BOSTON--(BUSINESS WIRE)--Cambridge Semantics, the leading provider of big data management and enterprise analytics software, today released its 2019 AnzoGraph Benchmark Report that arms organizations to perform deeply connected data analysis with improved computation. The report finds that AnzoGraph – a graph OLAP (Online Analytical Processing) database offered by Cambridge Semantics – can outperform for analytics and complement OLTP (Online Transactional Processing) databases. AnzoGraph allows administrators to scale for performance and data size to address analytics, data science and machine learning needs.
The report captures the difference between graph OLTP and graph OLAP databases by comparing execution speed of analytical style queries on a popular graph OLTP database vs. AnzoGraph by Cambridge Semantics, a graph OLAP database. The findings show an expectation of scale with AnzoGraph, which can load and perform analytics on a 100 Billion Triples benchmark, tackling 22 GHIB queries in 3-½ minutes, with the longest running query at about sixty seconds.

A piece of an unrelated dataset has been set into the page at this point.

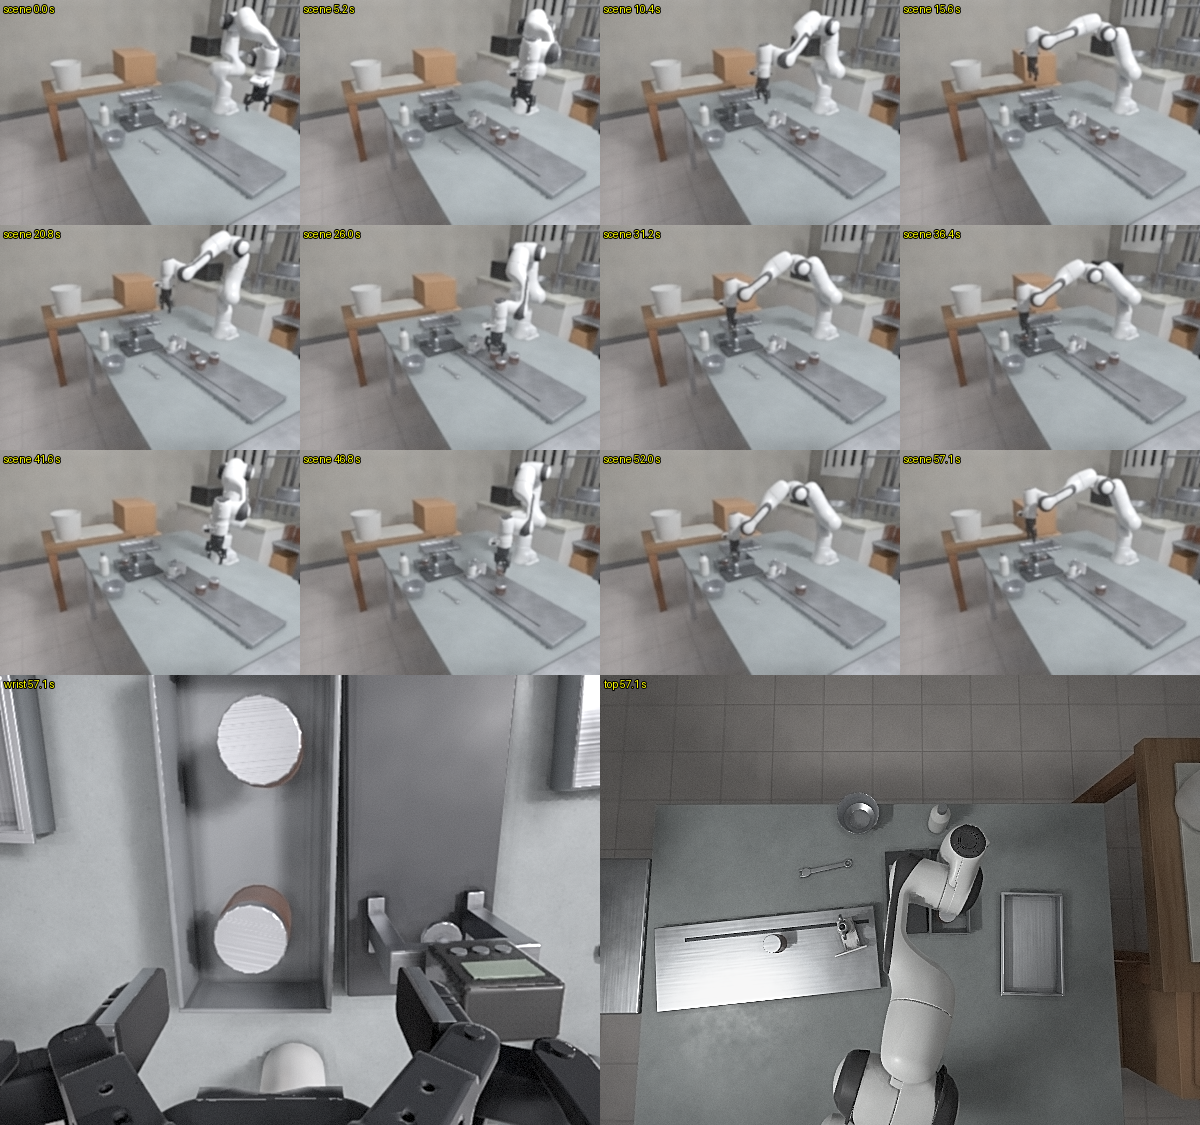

“Graph algorithms and analytical queries are important aspects of the unique value of graph databases and they provide a unique focus on data relationships, or the connections in data,” said Steve Sarsfield, Vice President, Product for AnzoGraph. “The 2019 AnzoGraph Benchmark report reveals that graph OLAP-style databases like AnzoGraph can help organizations better manage heavy workloads and scale to handle trillions of triples or more with elegance.”
Key findings from the benchmark report include:
- The graph database market is rich with OLTP solutions that read and write single records fast. When scaling, OLTP databases allow for increased read and write transaction speed, but scale poorly for data loading and complex analytics.
- Graph OLAP databases read millions of records fast, but do not read/write individual records as fast as OLTP. Graph OLAP databases like AnzoGraph scale differently and are better suited to provide deep query computation, multi-hop performance and analytics across the full corpus of data.
- Often, organizations need both types of databases to create a solution that includes transactional performance as well as analytics that can scale to handle big data, data science and machine learning workloads.
- As expected, AnzoGraph was significantly faster on the analytical queries than the tested OLTP database (Neo4J) on a single node; AnzoGraph took about sixty seconds total to complete the entire set of the queries, while Neo4J took 3.8 hours.
“For this workload of 22 queries, we could complete the analytical benchmark queries 217 times with AnzoGraph for every 1 completion of Neo4J. We think this performance gap is typical of most OLTP graph databases. When it comes to handling massive amounts of data and deep analytical queries, an OLAP-style database like AnzoGraph is unique in its ability to speed through queries at big data scale,” added Sarsfield.
To Learn More:
The 2019 AnzoGraph Benchmark report will be highlighted in an upcoming webinar entitled, “AnzoGraph Graph Database Benchmarking - the Numbers Tell the Story,” on January 30, 2019, 2 pm EST / 11 am PST. The GHIB benchmark, based on the TPC-H data set and queries, is only one of the recent benchmarks comparing graph OLTP to OLAP. The webinar will also cover benchmarks like the LUBM Test and Graph 500 data set for graph algorithm performance. Even some independent reviewers like Wallscope have devised tests and those results will be shared in this webinar.
About Cambridge Semantics
Cambridge Semantics Inc., The Smart Data Company®, is a big data management and enterprise analytics software company that offers a universal semantic layer to connect and bring meaning to all enterprise data. The company offers two award winning products: Anzo for Enterprise Knowledge Graphs and integrated analytics and AnzoGraph, a graph analytics database.
Cambridge Semantics is based in Boston, Massachusetts.